Ici, passant d’un motif de soupçon à l’autre, son esprit revint à la teneur des étranges questions qui lui avaient été posées au sujet de son navire.

Par une curieuse coïncidence, à mesure qu’il se rappelait chacune des questions, ces noirs sorciers d’Achanti se mirent à jouer des hachettes, comme pour accompagner d’un sinistre commentaire les pensées de l’étranger blanc. Assailli par ces énigmes et ces mauvais présages, il eût été pour ainsi dire contre nature que le cœur le moins défiant ne livrât point accueil à quelques méchants soupçons.

Observant que le navire aux voiles enchantées, devenu la proie d’un courant, dérivait irrésistiblement vers le large avec une rapidité croissante ; et remarquant que le phoquier était masqué à présent par un promontoire, le solide marin se mit à trembler sous l’influence de pensées qu’il osait à peine s’avouer à lui-même. Par-dessus tout, Don Benito commença à lui inspirer une terreur spectrale. Et pourtant, lorsqu’il se redressa, dilata sa poitrine, s’affermit sur ses jambes et considéra froidement la question, – à quoi se réduisaient tous ces fantômes ?

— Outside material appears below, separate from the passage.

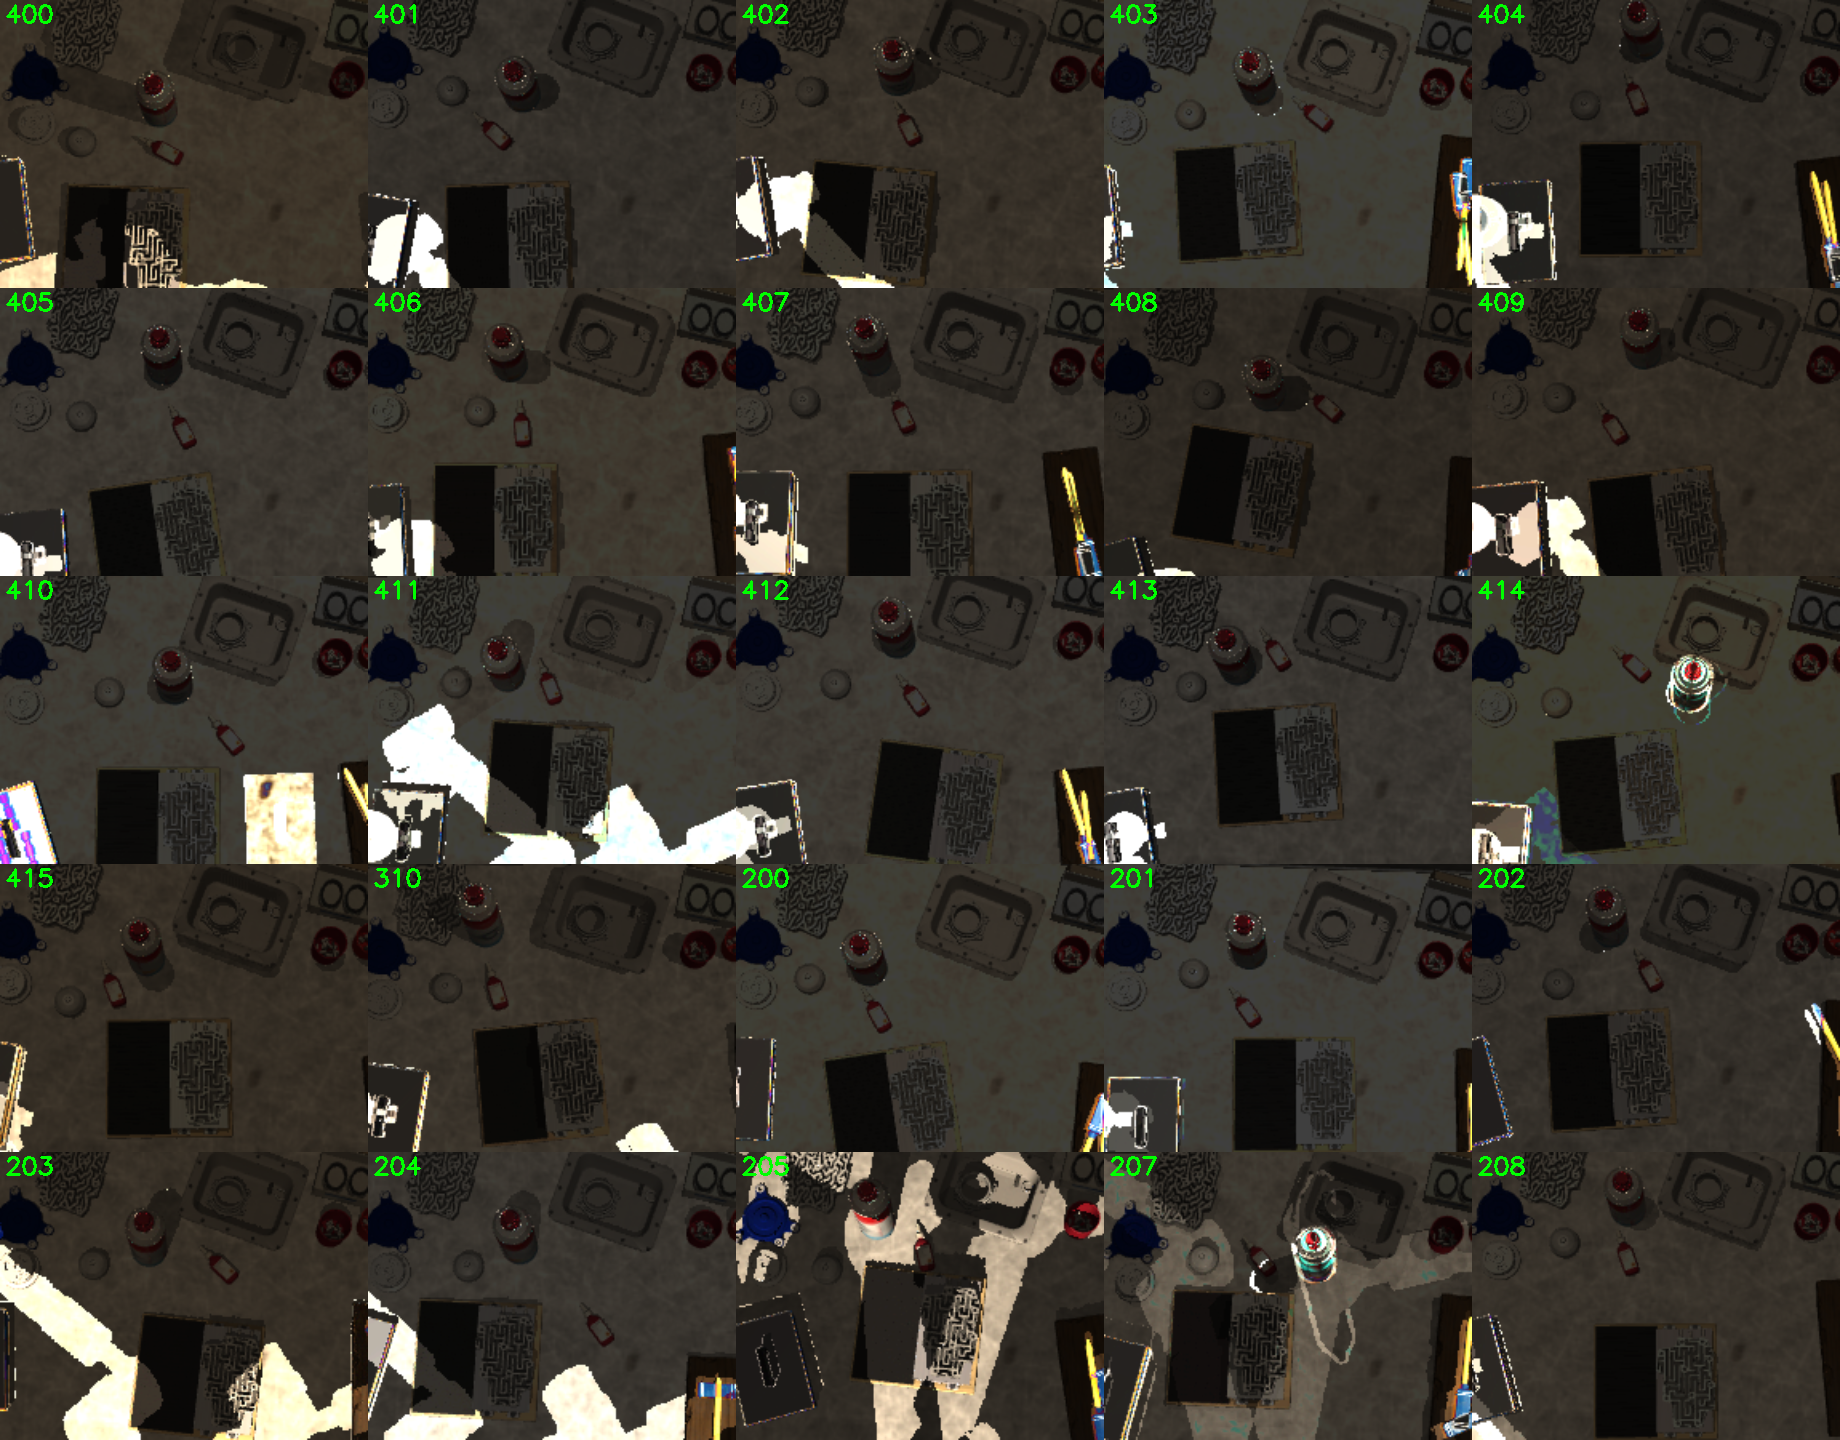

Si l’Espagnol nourrissait quelque dessein sinistre, ce ne devait pas être tant à l’égard de lui-même (le capitaine Delano) que de son navire (le Bachelor’s Delight). Or le fait que la dérive entraînait à présent un navire loin de l’autre, au lieu de favoriser ce dessein supposé, lui était, pour le moment du moins, contraire. Assurément tout soupçon qui renfermait de telles contradictions devait être illusoire. En outre, n’était-il pas absurde de penser d’un vaisseau en détresse – d’un vaisseau que la maladie avait presque entièrement privé de son équipage – d’un vaisseau dont les occupants mouraient de soif – n’était-il pas mille fois absurde de croire qu’un tel bâtiment pouvait être un pirate, ou que son commandant, pour lui-même aussi bien que pour ses hommes, désirait autre chose que d’être promptement secouru et restauré ? Mais pourtant, la détresse générale, et la soif en particulier, ne pouvaient-elles être simulées ? Et cet équipage espagnol, dont on prétendait qu’il avait presque entièrement péri, ne pouvait-il être intact et caché à ce moment même dans la cale ? En implorant d’une voix navrante un verre d’eau fraîche, des démons à forme humaine avaient pénétré dans des habitations isolées, ne se retirant qu’après avoir commis un acte ténébreux.